Han pasado más de 30 años. Pablo ronda ahora los 60. Después de décadas de intenso trabajo evangelizador, todavía es el animador itinerante de una red de comunidades cristianas. La mayoría se encuentran en las grandes ciudades. Hay que estar donde está la gente. Todas son distintas. Cada una tiene sus problemas. Es preciso acompañarlas porque los riesgos son muchos. Algunos de los de su edad sienten nostalgia de los tiempos anteriores al Concilio y echan de menos muchas seguridades. Otros no paran de hablar de análisis y opciones, pero se les va la fuerza por el pico. La mayoría no sabe cómo vivir el evangelio en medio de esta sociedad de consumo y de exclusiones. Pablo ha dedicado su vida a echarles una mano. Incluso ha escrito algunos libritos para abordar los temas más candentes. Durante algún tiempo estuvo de profesor de instituto. No quería depender de nadie. Por las tardes, después de salir de clase, dedicaba unas horas a las comunidades. Y los fines de semana se los pasaba de cursillo en cursillo. Desde hace años es un liberado.

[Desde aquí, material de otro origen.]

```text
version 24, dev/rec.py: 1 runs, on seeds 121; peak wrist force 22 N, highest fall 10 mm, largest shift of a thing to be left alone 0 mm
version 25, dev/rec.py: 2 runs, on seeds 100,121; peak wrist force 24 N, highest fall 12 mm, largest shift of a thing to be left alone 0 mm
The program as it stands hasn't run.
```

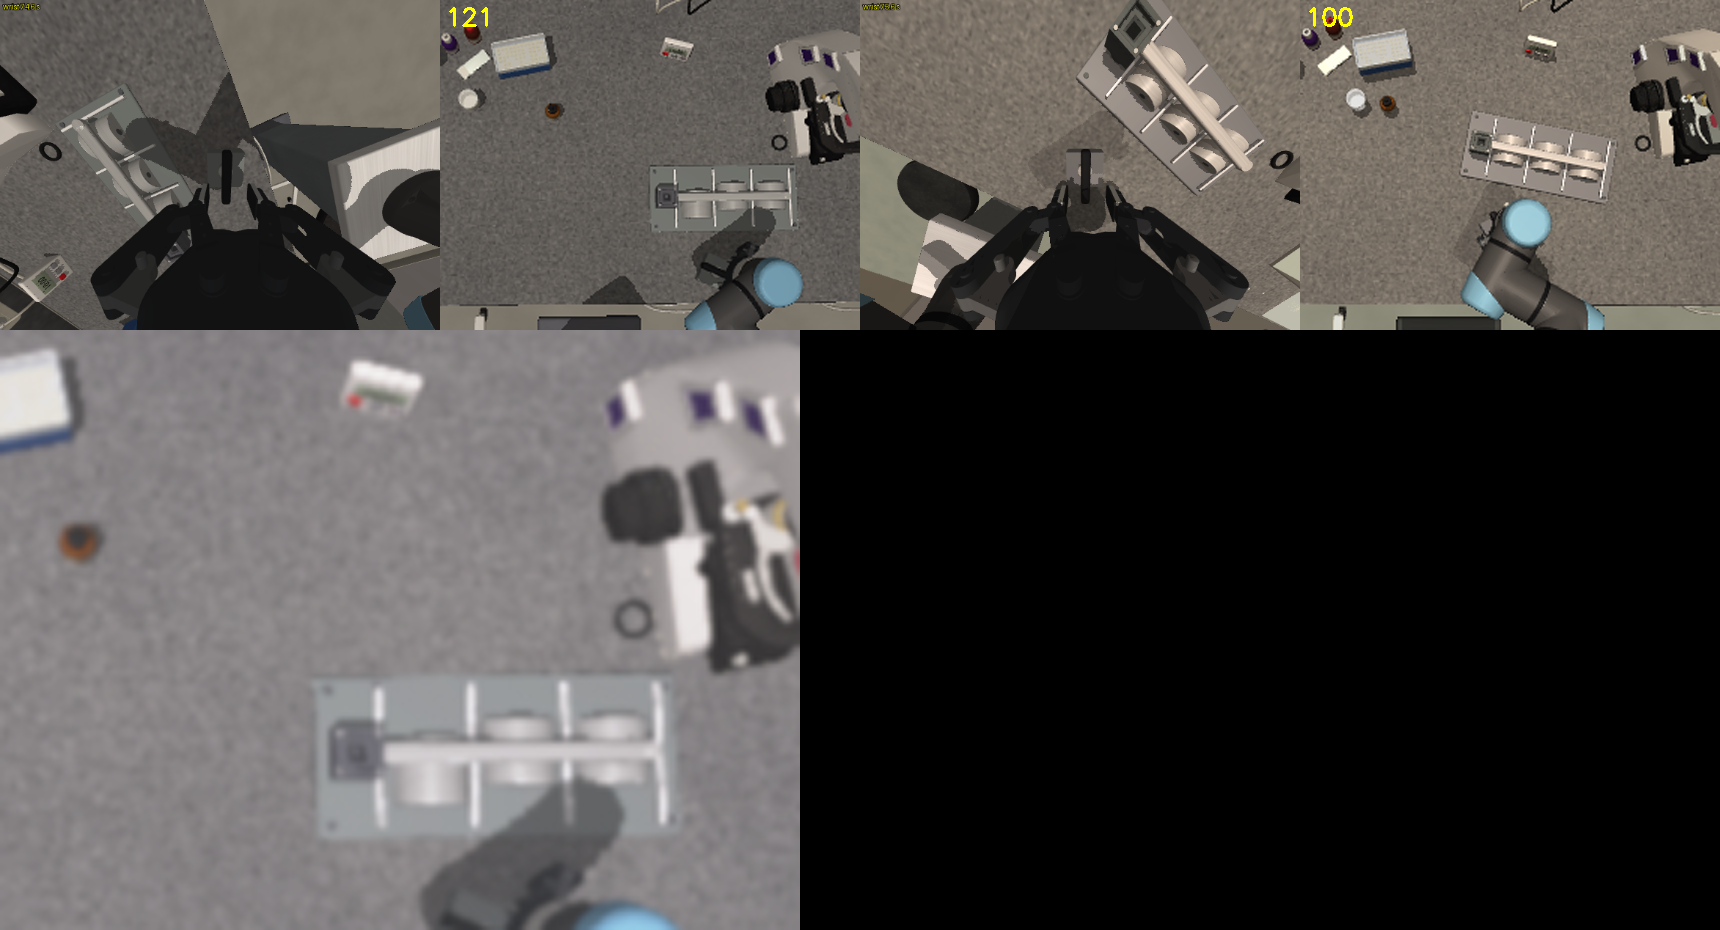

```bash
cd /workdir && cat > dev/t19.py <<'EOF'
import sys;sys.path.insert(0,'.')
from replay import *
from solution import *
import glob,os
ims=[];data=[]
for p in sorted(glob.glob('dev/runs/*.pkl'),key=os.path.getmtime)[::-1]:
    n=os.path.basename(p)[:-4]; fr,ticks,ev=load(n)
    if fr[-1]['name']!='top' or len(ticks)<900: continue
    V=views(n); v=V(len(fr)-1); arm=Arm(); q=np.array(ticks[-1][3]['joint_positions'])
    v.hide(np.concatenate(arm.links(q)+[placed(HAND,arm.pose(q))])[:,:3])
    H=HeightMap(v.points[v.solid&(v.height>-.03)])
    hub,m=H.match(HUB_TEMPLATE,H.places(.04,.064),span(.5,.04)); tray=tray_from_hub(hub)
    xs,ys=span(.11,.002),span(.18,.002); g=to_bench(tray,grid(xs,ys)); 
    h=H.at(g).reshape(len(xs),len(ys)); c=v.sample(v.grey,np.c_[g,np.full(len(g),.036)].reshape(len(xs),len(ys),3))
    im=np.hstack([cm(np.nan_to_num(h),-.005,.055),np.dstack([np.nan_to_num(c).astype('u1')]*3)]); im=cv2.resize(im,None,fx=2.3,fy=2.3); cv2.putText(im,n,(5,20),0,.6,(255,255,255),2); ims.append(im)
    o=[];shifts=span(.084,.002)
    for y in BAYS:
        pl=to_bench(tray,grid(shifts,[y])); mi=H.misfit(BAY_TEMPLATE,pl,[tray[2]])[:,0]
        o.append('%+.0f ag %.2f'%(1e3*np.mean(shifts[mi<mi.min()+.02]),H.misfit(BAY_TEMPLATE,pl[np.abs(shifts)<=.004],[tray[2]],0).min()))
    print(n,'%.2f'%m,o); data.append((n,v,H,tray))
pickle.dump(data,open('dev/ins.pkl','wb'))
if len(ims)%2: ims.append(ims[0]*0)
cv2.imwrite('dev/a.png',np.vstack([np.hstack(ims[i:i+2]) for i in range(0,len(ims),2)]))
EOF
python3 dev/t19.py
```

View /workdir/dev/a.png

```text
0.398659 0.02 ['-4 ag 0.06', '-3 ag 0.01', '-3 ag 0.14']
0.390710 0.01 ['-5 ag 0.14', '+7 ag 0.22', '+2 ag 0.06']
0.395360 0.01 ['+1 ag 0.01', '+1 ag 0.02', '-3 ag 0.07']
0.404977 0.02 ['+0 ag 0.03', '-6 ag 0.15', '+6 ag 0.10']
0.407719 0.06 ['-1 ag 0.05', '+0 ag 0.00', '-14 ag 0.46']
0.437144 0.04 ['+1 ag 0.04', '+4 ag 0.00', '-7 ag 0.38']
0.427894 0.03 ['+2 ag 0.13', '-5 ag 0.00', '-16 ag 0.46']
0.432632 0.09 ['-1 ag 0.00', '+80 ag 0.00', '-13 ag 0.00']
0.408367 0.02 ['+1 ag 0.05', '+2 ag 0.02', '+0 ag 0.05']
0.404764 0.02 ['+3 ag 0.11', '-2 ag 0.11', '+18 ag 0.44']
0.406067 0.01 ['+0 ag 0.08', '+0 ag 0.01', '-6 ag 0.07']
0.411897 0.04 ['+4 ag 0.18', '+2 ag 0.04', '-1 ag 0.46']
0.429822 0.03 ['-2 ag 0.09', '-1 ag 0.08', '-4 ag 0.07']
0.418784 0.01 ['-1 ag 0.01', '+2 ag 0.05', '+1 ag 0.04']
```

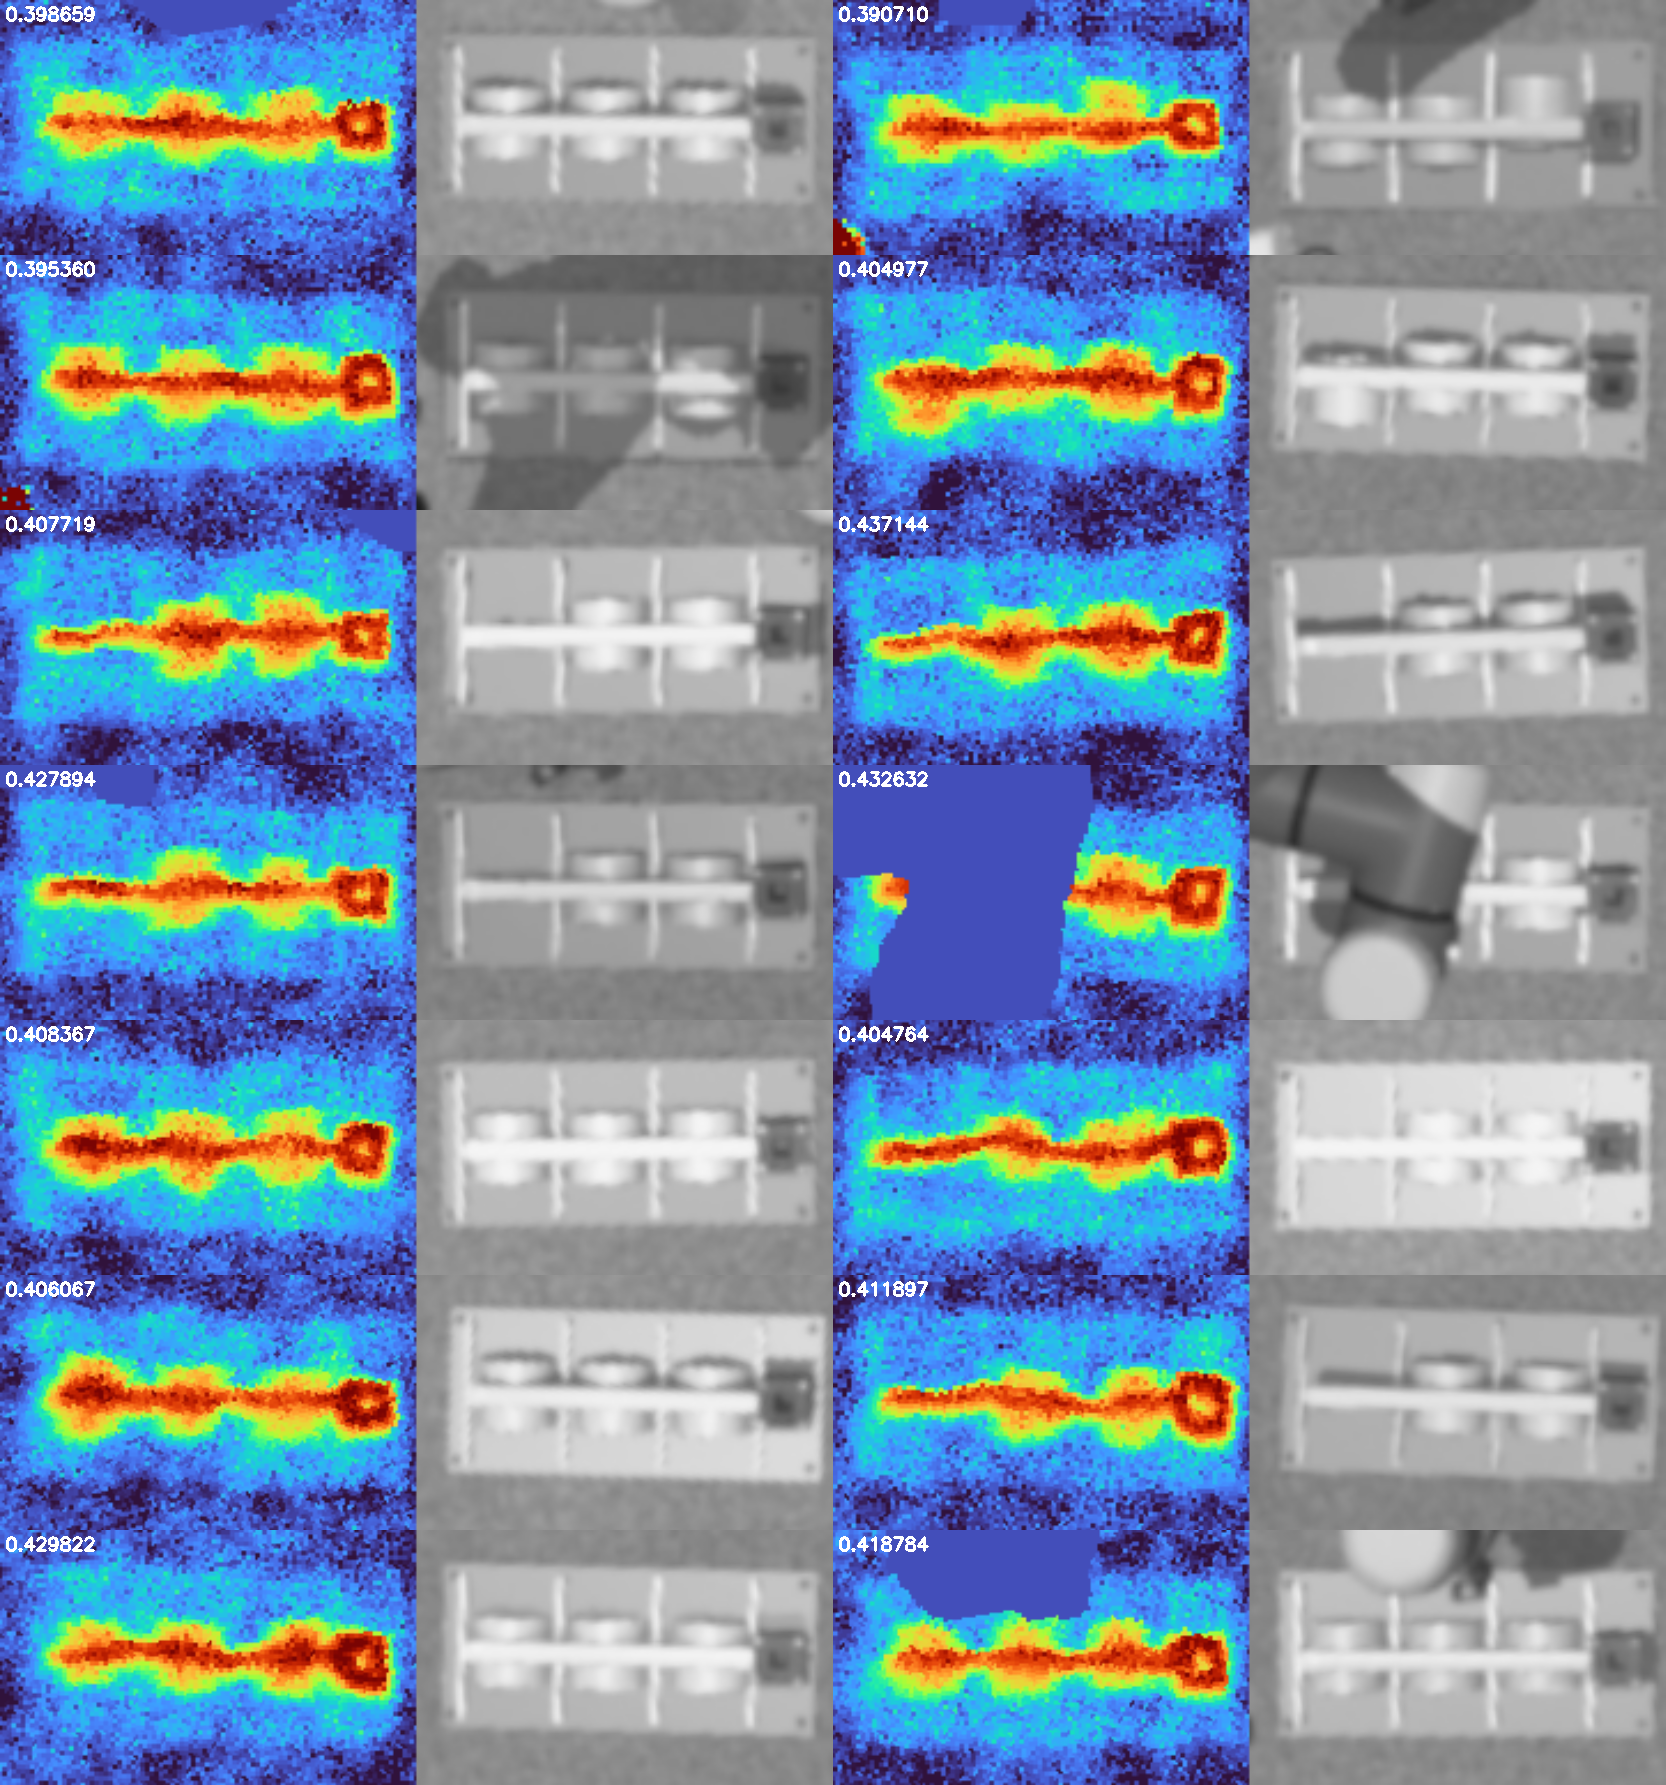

En más de una ocasión ha tenido que presentarse al obispo porque alguien había ido con el cuento de que era un residuo peligroso de los años 60 y de que todavía andaba con mensajes sobre el cristianismo como gracia, la libertad y otros tópicos por el estilo que no hacen más que confundir a la gente sencilla y provocar desafección eclesial. Los problemas le crecían como hongos. Pero, en medio de todo, Pablo nunca ha podido olvidar lo de aquella tarde camino de la parroquia universitaria. Hay cosas que el tiempo no mata y que marcan toda una vida.
El avión surca ahora los cielos mediterráneos. Mientras contempla por la ventanilla la silueta de Mallorca siente que, después de todo, ha merecido la pena. Una nueva Iglesia se está gestando. Se tardará tiempo, habrá contradicciones, pero el Espíritu del Señor Jesús seguirá guiando el camino de su comunidad. El siglo XXI será mejor. «Por favor, abróchense los cinturones. Atravesamos una zona de turbulencias. Gracias».